What's dong quai doing mixed up with cramp bark? You might think those herbs are worlds apart, but by tapping herbal traditions from around the globe, formulators are creating effective synergistic blends. Often consigned to the small-print ingredients in Chinese and Ayurvedic herbal formulas, traditional Asian plants are crossing borders and being added to decidedly nontraditional formulas. Such culture-hopping blends draw on numerous healing traditions and are proving effective for everything from improving wellness to helping women with specific health problems.
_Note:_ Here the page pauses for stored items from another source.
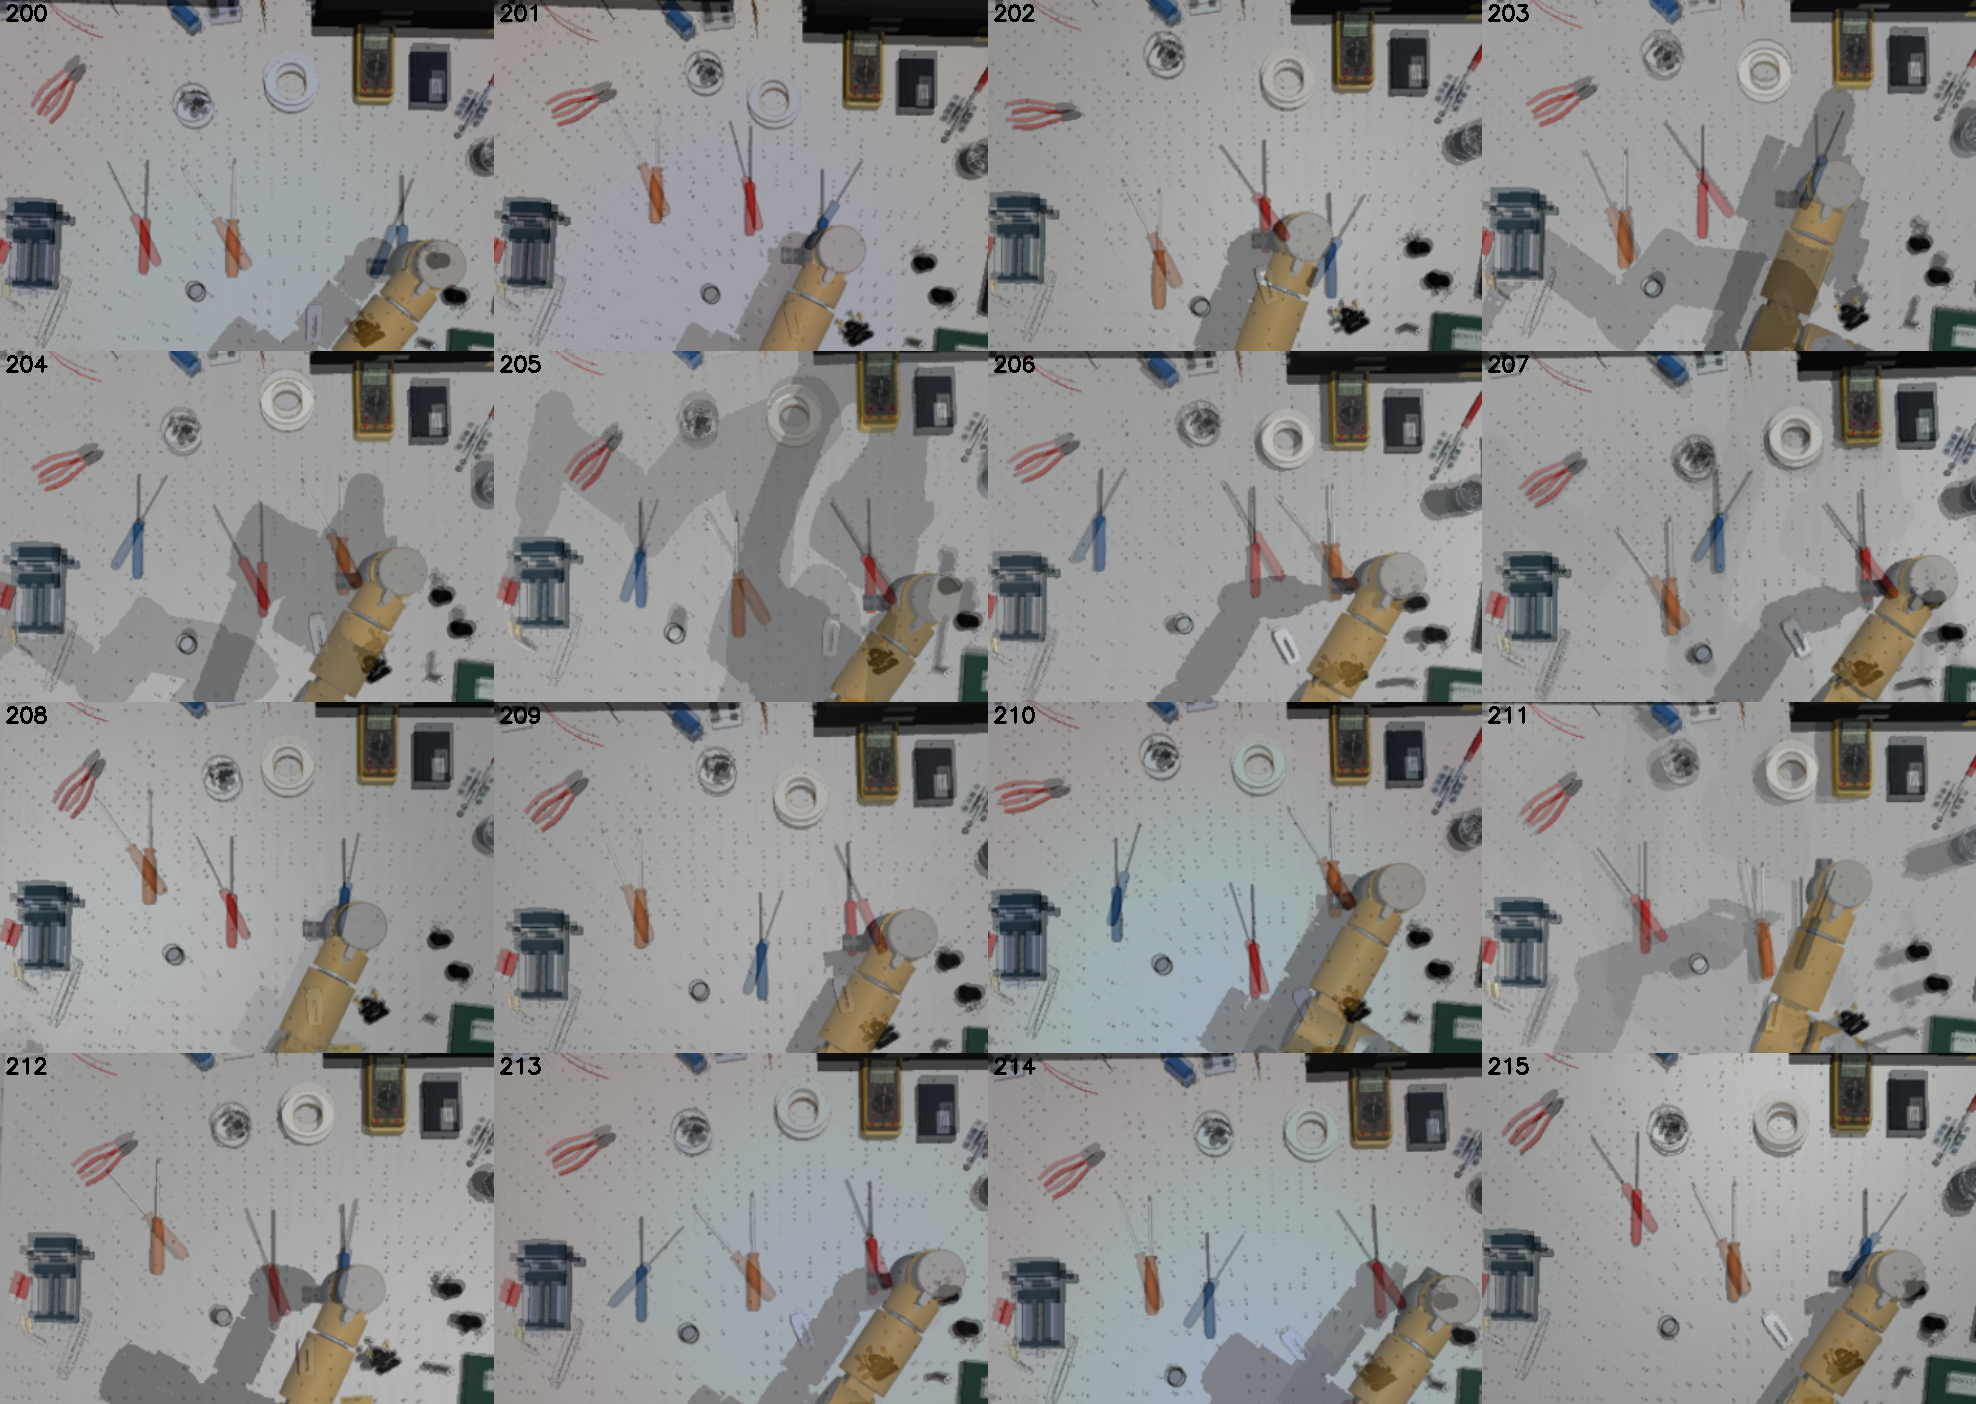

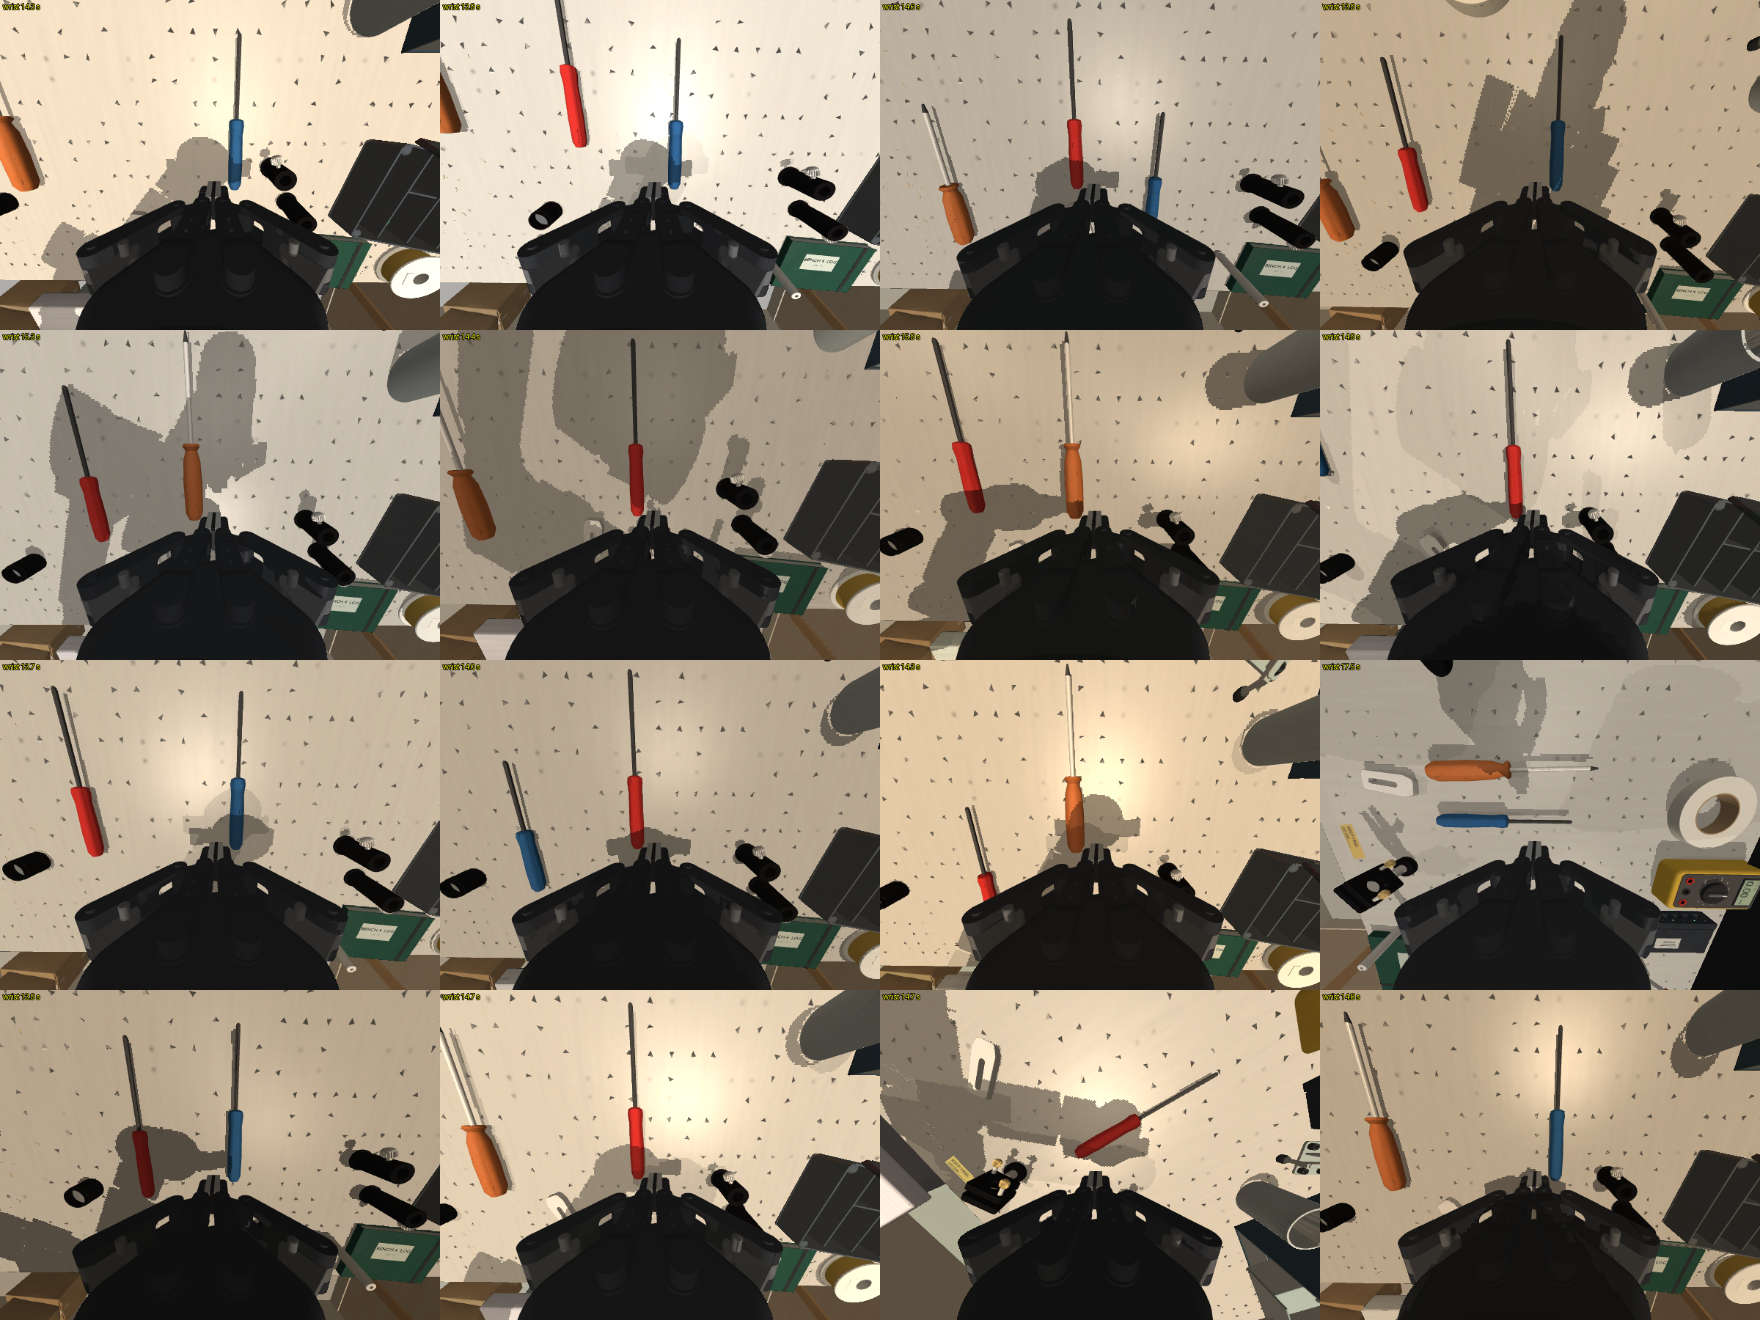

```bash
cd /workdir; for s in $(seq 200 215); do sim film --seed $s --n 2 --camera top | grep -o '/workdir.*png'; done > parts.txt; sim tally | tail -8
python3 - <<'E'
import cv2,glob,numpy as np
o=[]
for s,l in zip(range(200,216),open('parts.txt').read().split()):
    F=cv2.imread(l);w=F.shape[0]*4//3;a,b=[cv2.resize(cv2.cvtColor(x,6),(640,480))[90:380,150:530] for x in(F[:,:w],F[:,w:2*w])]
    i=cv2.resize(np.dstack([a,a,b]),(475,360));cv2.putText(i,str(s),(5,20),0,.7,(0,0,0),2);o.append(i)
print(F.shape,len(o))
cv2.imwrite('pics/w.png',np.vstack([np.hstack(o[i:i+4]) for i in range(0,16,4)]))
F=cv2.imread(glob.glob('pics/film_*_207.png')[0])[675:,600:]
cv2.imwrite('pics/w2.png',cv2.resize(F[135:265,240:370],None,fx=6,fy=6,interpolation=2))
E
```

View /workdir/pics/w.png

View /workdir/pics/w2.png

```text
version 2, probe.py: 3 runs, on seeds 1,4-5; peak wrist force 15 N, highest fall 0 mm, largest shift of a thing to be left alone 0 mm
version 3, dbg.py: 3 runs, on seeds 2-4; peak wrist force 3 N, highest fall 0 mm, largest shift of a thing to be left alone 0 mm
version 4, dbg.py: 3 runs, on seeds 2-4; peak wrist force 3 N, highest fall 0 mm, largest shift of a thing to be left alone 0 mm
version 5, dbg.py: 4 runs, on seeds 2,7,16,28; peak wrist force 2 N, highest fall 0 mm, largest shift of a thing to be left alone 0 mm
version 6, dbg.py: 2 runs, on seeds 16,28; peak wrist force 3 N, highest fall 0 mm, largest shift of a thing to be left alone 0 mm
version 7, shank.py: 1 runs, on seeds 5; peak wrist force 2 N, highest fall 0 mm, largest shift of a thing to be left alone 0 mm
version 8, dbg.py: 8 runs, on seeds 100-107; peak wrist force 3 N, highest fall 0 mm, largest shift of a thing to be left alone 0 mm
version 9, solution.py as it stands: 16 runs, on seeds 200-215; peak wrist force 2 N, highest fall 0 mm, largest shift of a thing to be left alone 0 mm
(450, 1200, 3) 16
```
Asian herbs have a history that's hard to beat. As part of a medical system used virtually uninterrupted for 3,200 years, many Chinese herbal formulas have been respected remedies for seven centuries or more, says Roy Upton, herbalist and general manager of Planetary Formulas in Soquel, Calif.
"Any formula that long-standing takes [out] the guesswork," Upton says. "You know there's a track record for using a particular formula for a particular condition. That's unequaled in Western medicine."
In addition to providing reliable new ingredients for modern blends, Asian herbs address conditions and concerns often overlooked by Western medicine. "No one system has all of the answers," Upton says.
Lyra Heller, director of herbal medicine at San Clemente, Calif.-based Metagenics Inc., agrees. "It's not just about Asian herbs," she says, "it's about a system of medicine that uses herbs to promote healing."
Chinese medical practitioners mix herbs according to what the signs and symptoms of a particular illness demand. "Well-developed and well-defined Chinese herbal recipes address very specific conditions," Heller says. They're also designed to harmonize and balance the body, she says.
Modern herbal formulators follow the same rules, choosing herbs that suit conditions as well as support overall health. "It's not just using astragalus for the immune system or ginseng for energy," Upton says. "A person has to understand the diagnostic rationale behind what he's treating to know which herbs—Asian, American, European or otherwise—to mix together."
Getting the right blend also demands careful consideration. It's not unusual for plants a world apart to be chemically similar. Plant genera, and sometimes species, often cross geographic boundaries. It's the innate characteristics of an herb—not where it comes from—that dictate what it can and cannot be combined with.
Heller looks for plant similarities and blending precedents before mixing a European plant with Chinese or Ayurvedic herbs. "There must be a good reason for mixing plants," she says. "Every herb in a formula has a reason for being there. And as long as you really understand the safety of that plant, you can combine herbs from different [geographical areas] comfortably."
An Asian herb must meet two criteria before being included in a contemporary Metagenics blend, Heller says. It must be chemically well defined and individually studied in animal or human trials. "That, in some way, demonstrates its safety or confirms traditional use," she says. Ginseng and licorice, traditional Asian herbs often included in formulas, have safe and specific therapeutic ranges, she says.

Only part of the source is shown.